Maybe you think you have a good-enough solution, but for me, the easiest way to think about this is to understand it in the 1-variable case first, and then extend it to the matrix case.
In the 1-variable case, if you divide the first derivative by the second derivative, you get the (negative) step size to your next trial point, e.g. -V/A.
In the N-variable case, the first derivative is a vector and the second derivative is a matrix (the Hessian). You multiply the derivative vector by the inverse of the second derivative, and the result is the negative step-vector to your next trial point, e.g. -V*(1/A)
I assume you can get the 2nd-derivative Hessian matrix. You will need a routine to invert it. There are plenty of these around in various linear algebra packages, and they are quite fast.
(For readers who are not familiar with this idea, suppose the two variables are x and y, and the surface is v(x,y).
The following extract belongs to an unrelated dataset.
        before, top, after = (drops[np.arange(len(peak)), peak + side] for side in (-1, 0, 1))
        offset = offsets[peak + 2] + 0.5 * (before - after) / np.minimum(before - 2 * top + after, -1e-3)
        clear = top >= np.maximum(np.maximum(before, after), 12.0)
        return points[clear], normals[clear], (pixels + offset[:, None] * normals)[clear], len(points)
Then the first derivative is the vector:
V = [ dv/dx, dv/dy ]
and the second derivative is the matrix:
A = [dV/dx]
[dV/dy]
or:
A = [ d(dv/dx)/dx, d(dv/dy)/dx]
[ d(dv/dx)/dy, d(dv/dy)/dy]
or:
A = [d^2v/dx^2, d^2v/dydx]
[d^2v/dxdy, d^2v/dy^2]
which is symmetric.)
If the surface is parabolic (constant 2nd derivative) it will get to the answer in 1 step. On the other hand, if the 2nd derivative is very not-constant, you could encounter oscillation. Cutting each step in half (or some fraction) should make it stable.
If N == 1, you'll see that it does the same thing as in the 1-variable case.
Good luck.
Added: You wanted code:
double X[N];
// Set X to initial estimate
while(!done){
double V[N]; // 1st derivative "velocity" vector
double A[N*N]; // 2nd derivative "acceleration" matrix
double A1[N*N]; // inverse of A
double S[N]; // step vector
CalculateFirstDerivative(V, X);
CalculateSecondDerivative(A, X);
// A1 = 1/A
GetMatrixInverse(A, A1);
// S = V*(1/A)
VectorTimesMatrix(V, A1, S);
// if S is small enough, stop
// X -= S
VectorMinusVector(X, S, X);
}
My opinion is to use a stochastic optimizer, e.g., a Particle Swarm method.